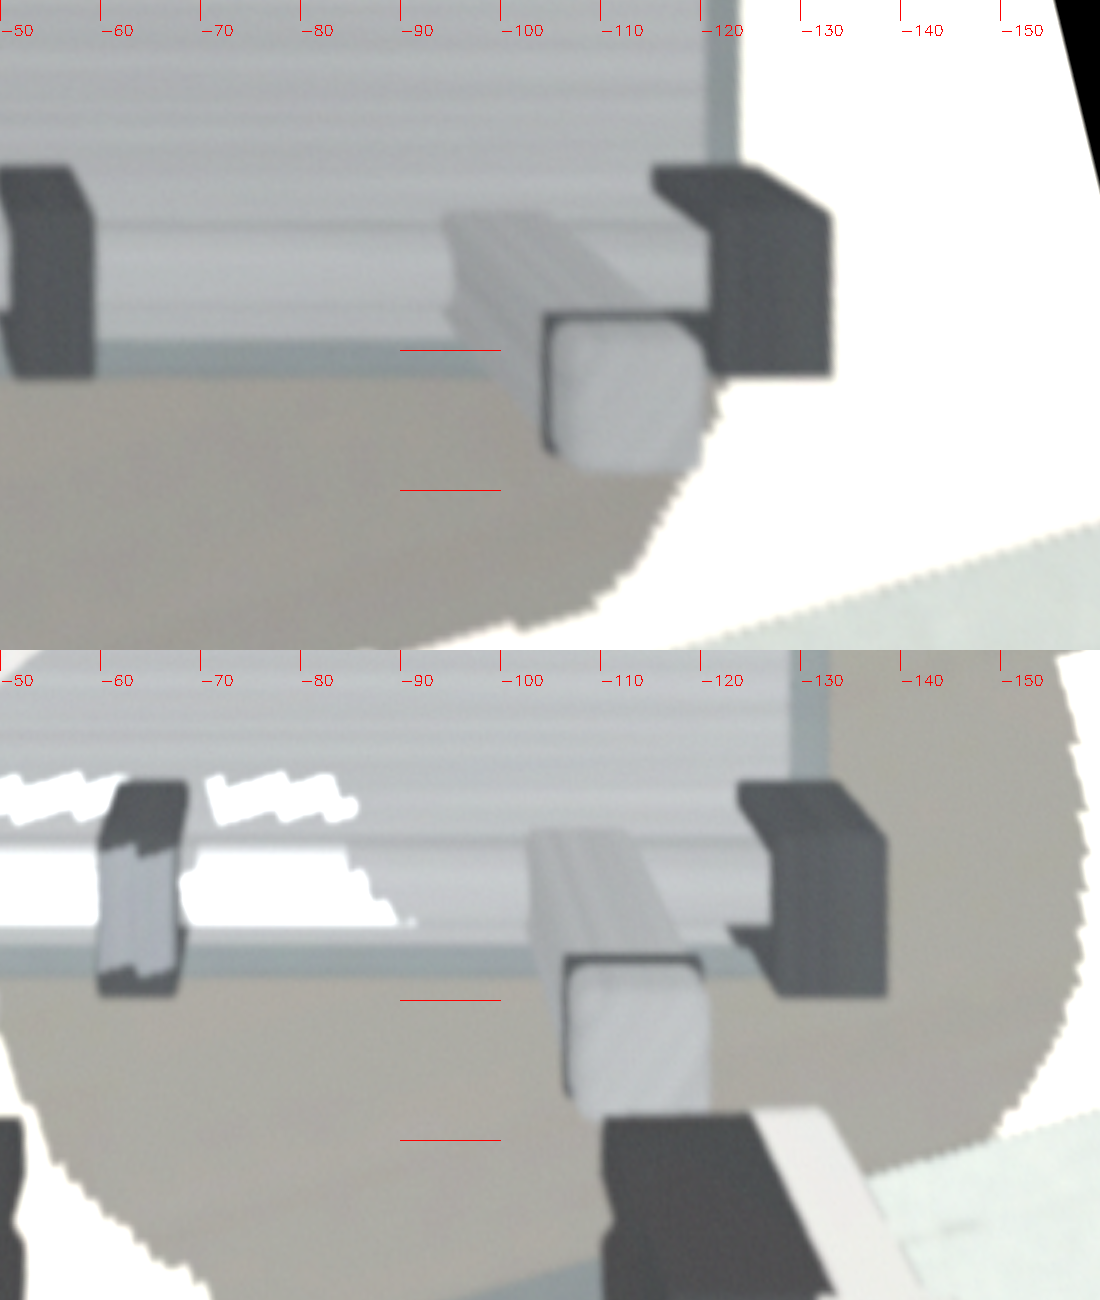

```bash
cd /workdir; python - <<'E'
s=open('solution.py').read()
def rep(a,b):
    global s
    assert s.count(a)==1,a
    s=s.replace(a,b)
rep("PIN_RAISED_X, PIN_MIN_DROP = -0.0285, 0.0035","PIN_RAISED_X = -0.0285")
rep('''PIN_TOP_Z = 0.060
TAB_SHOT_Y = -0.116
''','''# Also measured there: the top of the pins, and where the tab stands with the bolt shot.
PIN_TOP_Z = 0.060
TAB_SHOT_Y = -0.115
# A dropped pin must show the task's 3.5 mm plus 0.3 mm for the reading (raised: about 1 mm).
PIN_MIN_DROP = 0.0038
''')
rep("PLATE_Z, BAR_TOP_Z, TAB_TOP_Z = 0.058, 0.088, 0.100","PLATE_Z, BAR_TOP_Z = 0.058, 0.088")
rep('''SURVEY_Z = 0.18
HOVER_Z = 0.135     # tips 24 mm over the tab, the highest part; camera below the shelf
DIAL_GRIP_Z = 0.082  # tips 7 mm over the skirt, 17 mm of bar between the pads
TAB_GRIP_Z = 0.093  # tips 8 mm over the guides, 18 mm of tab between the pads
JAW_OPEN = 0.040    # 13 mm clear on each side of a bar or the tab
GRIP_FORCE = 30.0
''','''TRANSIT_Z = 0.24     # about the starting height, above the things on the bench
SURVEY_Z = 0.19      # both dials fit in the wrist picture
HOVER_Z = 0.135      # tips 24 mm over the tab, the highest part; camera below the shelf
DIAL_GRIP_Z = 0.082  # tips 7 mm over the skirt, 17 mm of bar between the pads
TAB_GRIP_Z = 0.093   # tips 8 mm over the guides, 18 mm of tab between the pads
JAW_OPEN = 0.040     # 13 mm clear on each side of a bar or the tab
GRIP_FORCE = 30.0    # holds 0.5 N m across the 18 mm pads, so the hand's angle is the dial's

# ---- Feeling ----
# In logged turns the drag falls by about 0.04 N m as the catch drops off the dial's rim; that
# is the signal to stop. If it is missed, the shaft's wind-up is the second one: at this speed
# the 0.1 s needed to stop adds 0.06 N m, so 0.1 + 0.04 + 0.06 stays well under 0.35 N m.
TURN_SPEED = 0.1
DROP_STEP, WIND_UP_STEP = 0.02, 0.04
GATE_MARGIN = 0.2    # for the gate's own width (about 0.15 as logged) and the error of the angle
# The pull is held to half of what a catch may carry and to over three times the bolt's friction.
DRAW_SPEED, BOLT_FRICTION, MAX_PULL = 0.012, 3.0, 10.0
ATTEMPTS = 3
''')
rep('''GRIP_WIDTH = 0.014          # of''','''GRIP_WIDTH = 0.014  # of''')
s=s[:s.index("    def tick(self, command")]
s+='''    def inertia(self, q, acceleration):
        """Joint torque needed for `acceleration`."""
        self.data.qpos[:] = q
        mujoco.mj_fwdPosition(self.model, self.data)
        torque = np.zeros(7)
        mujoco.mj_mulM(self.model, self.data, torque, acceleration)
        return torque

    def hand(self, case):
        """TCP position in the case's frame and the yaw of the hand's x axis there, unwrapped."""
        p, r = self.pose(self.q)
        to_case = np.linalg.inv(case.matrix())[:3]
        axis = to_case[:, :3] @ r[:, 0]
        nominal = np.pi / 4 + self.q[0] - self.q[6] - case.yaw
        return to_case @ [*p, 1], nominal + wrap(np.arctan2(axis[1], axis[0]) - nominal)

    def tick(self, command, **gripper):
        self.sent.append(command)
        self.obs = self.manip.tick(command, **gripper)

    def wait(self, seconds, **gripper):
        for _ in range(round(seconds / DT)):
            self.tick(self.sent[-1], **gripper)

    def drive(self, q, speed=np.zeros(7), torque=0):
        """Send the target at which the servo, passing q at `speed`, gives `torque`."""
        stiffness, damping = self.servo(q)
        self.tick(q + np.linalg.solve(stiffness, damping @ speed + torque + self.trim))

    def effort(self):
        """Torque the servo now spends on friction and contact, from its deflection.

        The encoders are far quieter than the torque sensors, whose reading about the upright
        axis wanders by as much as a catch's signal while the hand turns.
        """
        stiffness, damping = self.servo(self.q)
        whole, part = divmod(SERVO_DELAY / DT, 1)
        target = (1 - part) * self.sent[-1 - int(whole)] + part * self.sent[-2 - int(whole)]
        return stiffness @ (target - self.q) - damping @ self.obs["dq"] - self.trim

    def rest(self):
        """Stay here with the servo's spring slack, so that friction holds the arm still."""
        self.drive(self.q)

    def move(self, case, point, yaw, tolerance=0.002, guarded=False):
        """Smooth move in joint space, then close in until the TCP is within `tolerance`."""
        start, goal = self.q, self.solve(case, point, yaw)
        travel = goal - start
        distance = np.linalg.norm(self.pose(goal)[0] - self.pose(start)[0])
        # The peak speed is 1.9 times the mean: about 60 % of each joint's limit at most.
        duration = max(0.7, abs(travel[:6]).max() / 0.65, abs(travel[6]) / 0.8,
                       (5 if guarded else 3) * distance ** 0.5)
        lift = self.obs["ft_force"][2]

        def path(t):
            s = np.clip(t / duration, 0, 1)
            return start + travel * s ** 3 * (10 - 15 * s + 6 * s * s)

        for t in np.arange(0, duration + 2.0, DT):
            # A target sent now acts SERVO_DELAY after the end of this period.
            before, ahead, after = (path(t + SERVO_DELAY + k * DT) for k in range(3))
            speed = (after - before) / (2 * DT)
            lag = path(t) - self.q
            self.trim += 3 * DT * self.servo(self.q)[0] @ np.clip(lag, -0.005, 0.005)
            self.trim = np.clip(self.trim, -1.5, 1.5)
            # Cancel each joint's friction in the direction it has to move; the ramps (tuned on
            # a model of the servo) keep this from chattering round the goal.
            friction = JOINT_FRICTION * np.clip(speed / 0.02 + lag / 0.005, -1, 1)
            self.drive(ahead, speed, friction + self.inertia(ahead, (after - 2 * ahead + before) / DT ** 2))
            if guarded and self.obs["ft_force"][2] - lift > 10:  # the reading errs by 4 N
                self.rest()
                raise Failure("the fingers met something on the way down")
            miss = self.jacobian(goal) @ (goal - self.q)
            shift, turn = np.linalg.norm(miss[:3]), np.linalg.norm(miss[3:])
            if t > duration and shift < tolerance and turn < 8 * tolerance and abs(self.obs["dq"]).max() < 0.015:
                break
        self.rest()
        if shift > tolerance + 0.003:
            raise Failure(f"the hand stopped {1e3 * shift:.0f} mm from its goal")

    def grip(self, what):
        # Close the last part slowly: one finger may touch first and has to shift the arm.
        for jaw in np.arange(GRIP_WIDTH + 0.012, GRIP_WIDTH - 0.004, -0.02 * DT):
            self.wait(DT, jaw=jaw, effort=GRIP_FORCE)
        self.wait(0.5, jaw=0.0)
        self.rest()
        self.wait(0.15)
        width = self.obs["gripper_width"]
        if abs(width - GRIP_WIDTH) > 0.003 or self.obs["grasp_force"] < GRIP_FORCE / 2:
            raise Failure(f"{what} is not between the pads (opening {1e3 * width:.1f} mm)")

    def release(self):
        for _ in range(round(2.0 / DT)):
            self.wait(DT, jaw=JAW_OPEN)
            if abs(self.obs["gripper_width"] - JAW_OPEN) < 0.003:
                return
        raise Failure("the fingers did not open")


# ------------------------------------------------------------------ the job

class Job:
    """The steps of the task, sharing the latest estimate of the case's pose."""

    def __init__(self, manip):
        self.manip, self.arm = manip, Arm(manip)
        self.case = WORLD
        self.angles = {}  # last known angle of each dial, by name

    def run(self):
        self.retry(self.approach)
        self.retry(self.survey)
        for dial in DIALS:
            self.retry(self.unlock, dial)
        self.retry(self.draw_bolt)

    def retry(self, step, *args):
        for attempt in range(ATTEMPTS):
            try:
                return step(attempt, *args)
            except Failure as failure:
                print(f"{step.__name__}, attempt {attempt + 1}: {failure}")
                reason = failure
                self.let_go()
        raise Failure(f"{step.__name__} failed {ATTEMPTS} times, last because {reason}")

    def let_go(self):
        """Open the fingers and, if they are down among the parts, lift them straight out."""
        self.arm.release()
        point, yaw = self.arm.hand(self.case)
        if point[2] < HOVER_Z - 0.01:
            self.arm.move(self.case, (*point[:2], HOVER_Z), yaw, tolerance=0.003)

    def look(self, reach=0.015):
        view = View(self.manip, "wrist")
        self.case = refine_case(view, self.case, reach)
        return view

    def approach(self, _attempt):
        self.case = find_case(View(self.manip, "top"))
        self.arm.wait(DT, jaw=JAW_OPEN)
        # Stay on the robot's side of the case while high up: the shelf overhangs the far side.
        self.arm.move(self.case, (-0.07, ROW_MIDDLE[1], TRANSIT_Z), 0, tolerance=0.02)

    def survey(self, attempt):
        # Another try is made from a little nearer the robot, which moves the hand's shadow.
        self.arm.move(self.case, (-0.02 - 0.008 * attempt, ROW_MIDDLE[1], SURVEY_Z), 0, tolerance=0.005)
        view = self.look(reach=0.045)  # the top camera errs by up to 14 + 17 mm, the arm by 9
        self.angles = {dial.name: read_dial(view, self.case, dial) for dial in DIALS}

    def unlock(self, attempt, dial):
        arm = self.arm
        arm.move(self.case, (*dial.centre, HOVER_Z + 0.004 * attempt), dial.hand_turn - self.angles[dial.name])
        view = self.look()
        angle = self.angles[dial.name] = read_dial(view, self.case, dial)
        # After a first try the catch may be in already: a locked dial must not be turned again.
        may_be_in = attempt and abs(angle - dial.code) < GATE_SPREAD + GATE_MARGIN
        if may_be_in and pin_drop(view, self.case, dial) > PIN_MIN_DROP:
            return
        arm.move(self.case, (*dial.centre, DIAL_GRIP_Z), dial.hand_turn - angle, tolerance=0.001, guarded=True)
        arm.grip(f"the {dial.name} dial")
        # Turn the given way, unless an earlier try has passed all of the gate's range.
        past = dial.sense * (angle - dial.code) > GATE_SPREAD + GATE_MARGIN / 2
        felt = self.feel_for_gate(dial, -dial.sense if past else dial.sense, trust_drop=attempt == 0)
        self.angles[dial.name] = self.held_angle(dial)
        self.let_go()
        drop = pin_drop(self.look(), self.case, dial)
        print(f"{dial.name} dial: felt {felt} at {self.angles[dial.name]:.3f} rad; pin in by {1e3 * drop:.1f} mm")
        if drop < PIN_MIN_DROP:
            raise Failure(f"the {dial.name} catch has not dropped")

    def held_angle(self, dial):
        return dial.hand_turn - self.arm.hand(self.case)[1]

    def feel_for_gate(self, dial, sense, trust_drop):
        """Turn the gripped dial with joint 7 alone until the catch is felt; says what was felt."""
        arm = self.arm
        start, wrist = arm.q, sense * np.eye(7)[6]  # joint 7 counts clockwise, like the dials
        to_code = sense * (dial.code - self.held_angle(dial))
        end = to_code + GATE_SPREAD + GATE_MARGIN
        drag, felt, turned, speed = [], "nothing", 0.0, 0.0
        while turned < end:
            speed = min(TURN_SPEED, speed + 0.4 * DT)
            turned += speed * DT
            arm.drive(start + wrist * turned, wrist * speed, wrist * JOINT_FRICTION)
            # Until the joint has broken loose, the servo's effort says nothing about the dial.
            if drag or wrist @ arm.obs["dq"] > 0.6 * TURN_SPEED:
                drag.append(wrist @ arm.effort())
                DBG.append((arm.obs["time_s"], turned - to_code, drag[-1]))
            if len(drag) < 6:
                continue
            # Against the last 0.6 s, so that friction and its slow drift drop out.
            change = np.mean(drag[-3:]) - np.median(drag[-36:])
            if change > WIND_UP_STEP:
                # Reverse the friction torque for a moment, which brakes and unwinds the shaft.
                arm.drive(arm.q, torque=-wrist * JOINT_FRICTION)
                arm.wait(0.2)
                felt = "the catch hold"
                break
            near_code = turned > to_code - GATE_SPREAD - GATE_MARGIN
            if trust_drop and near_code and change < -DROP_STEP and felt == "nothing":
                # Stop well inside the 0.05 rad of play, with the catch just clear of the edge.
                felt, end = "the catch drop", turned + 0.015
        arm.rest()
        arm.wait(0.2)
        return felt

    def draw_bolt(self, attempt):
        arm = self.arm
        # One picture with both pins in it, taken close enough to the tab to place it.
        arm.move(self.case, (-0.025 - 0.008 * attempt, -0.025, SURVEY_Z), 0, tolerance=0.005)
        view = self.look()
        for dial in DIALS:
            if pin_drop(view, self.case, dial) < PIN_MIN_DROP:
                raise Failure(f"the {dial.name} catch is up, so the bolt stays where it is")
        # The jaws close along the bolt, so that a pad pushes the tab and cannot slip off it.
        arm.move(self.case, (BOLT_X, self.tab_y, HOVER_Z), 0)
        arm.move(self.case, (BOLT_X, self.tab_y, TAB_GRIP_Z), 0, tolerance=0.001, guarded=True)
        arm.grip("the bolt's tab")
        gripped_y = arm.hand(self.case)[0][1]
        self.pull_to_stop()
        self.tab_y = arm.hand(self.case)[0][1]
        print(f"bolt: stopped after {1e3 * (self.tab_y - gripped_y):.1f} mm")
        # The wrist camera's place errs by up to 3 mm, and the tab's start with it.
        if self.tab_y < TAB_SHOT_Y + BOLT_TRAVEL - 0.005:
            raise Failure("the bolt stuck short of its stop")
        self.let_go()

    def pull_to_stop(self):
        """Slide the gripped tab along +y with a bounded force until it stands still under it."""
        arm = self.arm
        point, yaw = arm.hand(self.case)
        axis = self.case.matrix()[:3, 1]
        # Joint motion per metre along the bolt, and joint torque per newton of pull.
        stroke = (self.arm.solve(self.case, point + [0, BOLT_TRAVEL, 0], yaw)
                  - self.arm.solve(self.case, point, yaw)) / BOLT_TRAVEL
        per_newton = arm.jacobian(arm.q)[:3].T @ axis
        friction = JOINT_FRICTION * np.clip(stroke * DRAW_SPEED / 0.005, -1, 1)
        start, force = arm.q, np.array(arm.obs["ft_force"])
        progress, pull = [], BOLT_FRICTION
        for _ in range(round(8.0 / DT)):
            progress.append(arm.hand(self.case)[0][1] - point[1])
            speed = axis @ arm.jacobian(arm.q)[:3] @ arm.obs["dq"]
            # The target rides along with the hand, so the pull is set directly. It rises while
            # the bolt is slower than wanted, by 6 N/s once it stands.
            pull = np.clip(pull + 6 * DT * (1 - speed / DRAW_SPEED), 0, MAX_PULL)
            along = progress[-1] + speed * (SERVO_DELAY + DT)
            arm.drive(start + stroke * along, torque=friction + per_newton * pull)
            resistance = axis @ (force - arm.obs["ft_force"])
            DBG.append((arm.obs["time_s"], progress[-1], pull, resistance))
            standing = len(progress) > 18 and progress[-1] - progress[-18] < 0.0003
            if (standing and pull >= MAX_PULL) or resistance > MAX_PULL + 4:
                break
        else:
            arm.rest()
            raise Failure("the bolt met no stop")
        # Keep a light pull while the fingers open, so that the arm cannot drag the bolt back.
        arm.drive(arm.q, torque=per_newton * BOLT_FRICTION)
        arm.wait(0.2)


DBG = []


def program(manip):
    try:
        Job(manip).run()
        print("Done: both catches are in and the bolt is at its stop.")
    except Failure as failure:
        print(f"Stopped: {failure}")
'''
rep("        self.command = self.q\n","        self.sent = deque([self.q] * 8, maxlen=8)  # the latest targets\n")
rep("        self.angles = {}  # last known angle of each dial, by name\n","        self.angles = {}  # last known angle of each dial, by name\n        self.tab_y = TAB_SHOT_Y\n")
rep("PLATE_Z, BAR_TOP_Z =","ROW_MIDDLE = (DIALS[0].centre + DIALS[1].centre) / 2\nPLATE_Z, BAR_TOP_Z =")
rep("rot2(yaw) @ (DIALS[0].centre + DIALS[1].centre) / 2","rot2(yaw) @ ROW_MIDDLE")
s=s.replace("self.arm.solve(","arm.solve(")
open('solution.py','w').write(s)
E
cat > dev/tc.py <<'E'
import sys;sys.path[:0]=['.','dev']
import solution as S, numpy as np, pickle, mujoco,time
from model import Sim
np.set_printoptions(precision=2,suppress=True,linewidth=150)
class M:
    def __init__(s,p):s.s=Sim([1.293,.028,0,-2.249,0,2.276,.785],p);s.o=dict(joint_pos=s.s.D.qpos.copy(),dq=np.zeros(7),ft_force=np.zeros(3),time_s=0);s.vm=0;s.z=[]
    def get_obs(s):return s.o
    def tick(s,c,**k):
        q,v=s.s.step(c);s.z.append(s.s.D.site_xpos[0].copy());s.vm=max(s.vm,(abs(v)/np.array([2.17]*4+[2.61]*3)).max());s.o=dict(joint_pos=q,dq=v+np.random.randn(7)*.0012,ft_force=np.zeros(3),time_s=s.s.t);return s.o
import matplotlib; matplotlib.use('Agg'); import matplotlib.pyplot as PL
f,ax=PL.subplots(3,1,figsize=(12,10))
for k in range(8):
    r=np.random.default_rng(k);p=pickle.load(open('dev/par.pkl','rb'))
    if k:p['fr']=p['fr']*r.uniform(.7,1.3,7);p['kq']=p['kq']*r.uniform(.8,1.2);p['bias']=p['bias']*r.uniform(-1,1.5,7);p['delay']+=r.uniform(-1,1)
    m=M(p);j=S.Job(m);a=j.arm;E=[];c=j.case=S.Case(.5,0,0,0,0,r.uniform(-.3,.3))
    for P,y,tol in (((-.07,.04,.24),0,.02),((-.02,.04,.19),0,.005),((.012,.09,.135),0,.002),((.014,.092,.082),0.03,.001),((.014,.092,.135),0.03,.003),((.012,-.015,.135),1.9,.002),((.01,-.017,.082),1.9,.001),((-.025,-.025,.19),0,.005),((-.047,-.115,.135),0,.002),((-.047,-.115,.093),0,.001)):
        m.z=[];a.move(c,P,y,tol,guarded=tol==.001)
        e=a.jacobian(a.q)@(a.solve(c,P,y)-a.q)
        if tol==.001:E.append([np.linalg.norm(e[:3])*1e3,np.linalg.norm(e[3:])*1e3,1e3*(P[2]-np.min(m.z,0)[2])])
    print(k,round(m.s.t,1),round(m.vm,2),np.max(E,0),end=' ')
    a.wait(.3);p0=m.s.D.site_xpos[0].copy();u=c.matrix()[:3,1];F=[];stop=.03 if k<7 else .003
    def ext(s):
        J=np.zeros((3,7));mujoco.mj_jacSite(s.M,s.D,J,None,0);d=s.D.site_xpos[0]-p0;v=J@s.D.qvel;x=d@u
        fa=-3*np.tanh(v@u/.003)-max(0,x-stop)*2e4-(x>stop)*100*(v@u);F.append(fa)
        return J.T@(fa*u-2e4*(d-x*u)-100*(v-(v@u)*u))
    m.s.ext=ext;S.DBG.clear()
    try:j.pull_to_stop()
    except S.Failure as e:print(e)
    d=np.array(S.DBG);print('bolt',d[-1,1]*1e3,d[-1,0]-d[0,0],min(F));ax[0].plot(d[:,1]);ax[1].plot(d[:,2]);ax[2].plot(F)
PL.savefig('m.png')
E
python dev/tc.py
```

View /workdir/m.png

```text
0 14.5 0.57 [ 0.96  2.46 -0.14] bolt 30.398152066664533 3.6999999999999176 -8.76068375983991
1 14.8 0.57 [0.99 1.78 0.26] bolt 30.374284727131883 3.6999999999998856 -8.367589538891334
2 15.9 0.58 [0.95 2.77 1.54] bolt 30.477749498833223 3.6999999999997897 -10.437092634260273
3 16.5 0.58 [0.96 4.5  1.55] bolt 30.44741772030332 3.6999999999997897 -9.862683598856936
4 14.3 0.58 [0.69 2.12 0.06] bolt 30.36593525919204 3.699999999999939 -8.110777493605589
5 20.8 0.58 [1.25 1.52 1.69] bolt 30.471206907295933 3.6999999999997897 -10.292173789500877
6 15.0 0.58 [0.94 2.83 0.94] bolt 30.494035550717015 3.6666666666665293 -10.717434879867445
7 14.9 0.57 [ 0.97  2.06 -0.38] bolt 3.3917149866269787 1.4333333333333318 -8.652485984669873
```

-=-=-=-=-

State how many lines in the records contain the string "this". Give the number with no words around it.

3